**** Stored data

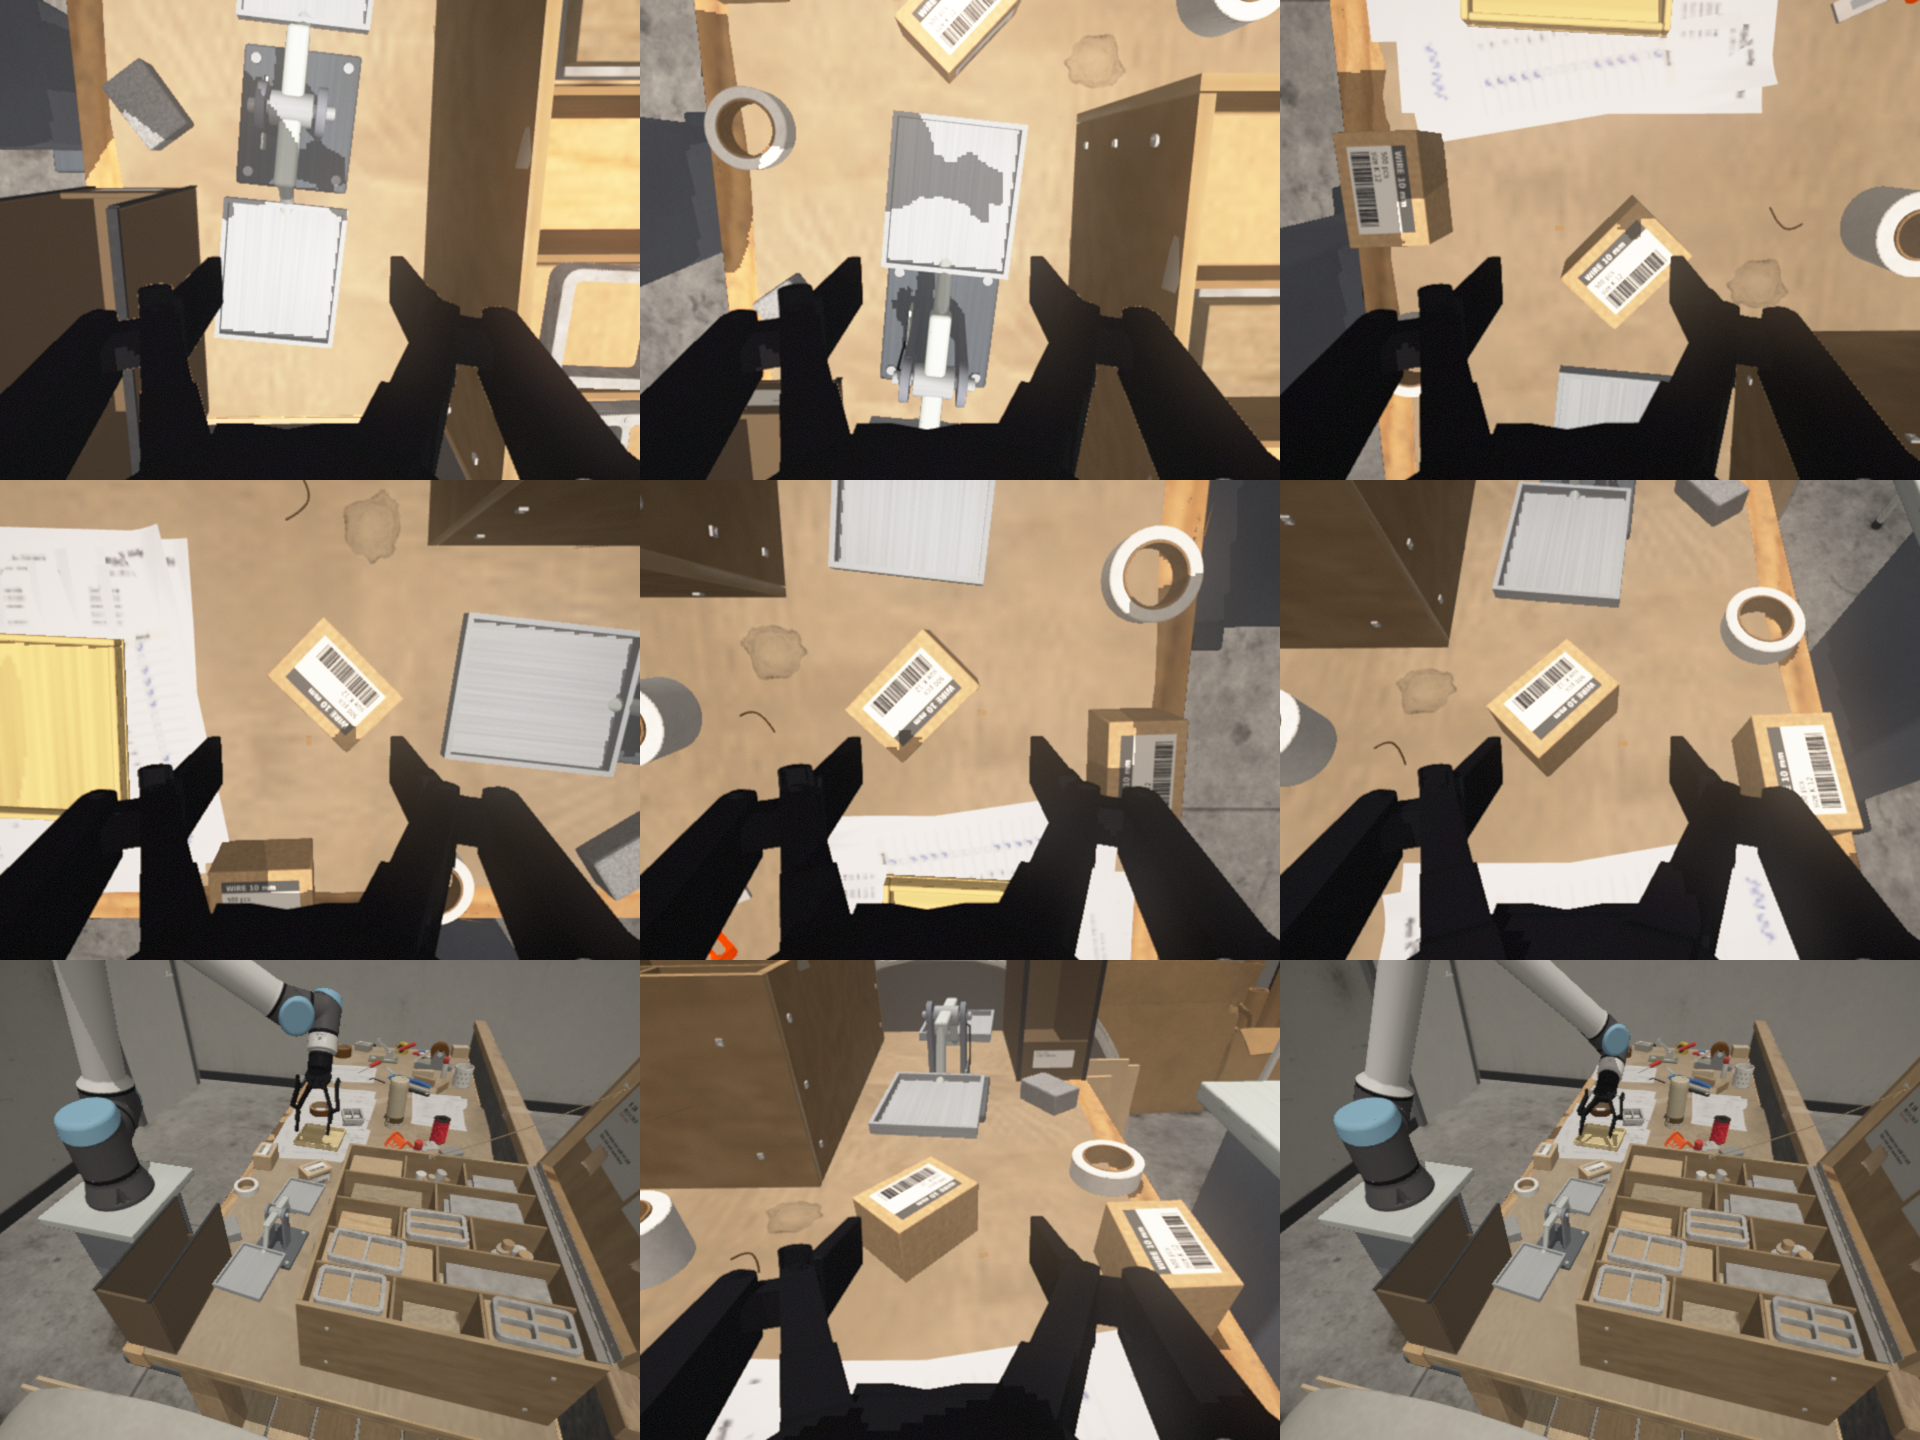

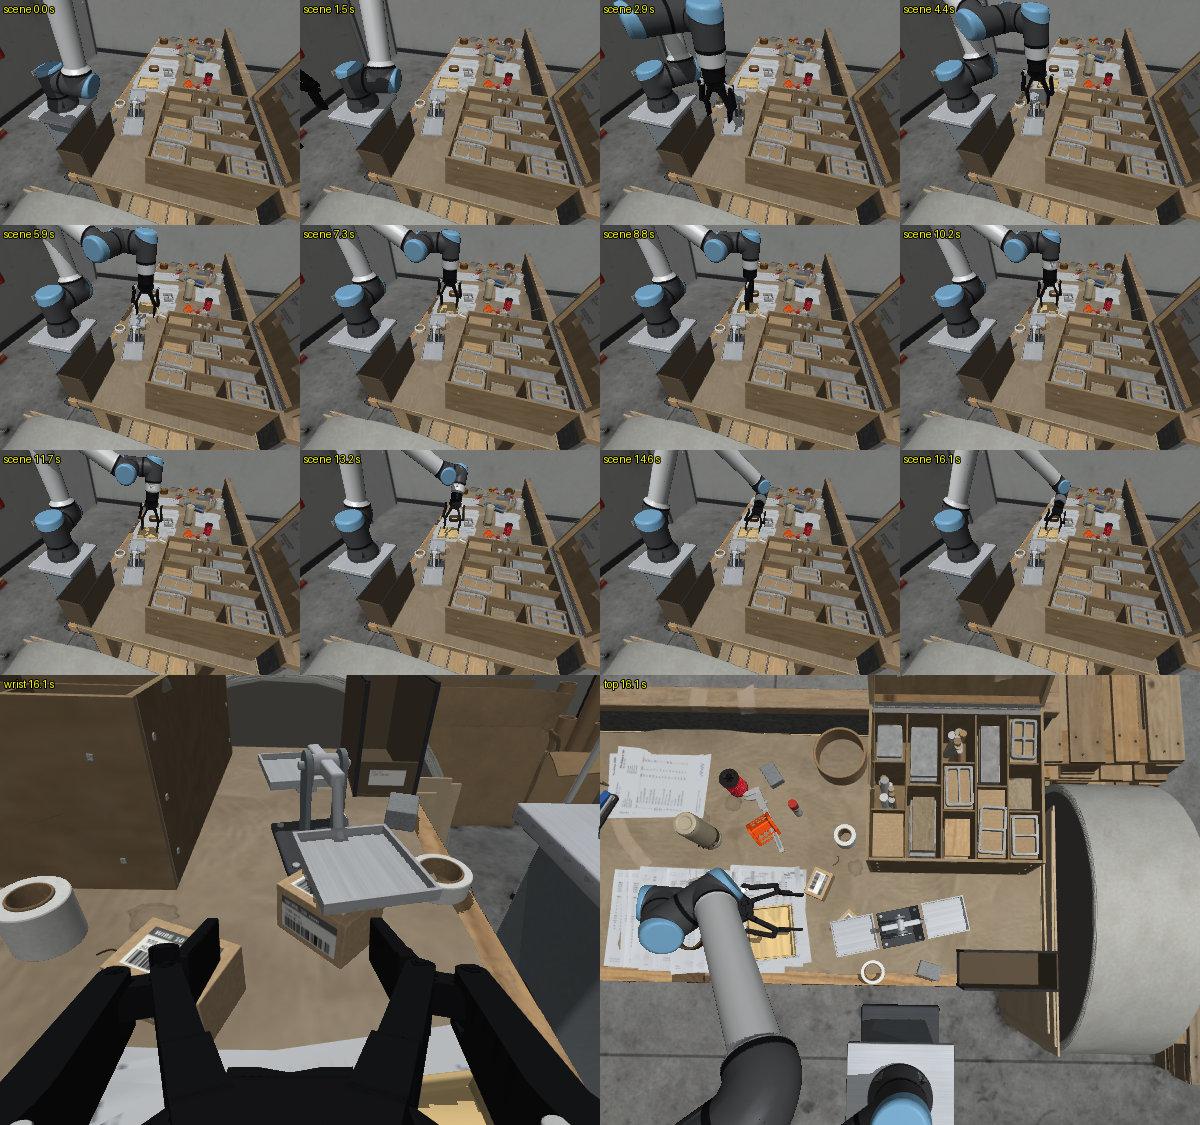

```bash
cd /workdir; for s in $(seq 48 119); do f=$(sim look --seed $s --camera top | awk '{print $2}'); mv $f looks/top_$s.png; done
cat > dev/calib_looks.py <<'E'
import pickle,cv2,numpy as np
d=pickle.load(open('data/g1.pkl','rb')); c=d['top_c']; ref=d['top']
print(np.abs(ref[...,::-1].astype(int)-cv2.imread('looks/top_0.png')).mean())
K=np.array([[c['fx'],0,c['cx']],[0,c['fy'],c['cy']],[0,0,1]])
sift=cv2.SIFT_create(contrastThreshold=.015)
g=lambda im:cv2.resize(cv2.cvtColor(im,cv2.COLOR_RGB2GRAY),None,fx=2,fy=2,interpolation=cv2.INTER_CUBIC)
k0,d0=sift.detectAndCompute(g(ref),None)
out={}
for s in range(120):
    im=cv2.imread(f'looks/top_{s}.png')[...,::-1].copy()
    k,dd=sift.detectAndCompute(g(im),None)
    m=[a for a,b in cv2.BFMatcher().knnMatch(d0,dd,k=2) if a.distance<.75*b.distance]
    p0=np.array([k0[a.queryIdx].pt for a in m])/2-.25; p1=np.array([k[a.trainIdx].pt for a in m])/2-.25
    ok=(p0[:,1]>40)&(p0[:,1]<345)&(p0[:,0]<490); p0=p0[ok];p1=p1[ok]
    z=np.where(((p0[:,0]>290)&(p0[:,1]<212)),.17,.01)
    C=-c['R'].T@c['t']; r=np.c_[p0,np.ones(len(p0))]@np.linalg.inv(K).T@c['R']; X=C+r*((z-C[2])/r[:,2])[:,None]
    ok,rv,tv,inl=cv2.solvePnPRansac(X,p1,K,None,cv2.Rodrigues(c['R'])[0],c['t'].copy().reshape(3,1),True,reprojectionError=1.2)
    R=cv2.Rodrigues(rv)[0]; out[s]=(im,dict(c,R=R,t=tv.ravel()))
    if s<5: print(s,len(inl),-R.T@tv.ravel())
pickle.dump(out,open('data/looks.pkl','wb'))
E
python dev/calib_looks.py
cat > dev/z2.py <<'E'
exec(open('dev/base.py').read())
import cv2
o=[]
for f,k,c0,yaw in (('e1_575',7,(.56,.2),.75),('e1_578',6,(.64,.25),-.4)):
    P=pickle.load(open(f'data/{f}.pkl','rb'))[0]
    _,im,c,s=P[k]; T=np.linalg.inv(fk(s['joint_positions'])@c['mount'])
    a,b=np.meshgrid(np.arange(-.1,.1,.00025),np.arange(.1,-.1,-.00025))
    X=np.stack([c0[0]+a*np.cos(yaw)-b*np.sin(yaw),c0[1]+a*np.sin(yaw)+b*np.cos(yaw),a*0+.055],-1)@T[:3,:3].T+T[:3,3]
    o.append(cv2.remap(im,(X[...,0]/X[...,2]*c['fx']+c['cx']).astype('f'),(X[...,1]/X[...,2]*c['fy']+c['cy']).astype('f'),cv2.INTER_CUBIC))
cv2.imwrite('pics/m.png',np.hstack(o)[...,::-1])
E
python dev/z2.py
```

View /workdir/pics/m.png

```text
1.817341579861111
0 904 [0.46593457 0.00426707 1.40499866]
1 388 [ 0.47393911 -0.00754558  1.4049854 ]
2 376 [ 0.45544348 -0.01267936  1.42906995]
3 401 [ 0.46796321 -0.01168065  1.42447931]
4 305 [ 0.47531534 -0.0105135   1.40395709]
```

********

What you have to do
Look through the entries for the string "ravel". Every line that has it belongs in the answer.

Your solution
    R=cv2.Rodrigues(rv)[0]; out[s]=(im,dict(c,R=R,t=tv.ravel()))
    if s<5: print(s,len(inl),-R.T@tv.ravel())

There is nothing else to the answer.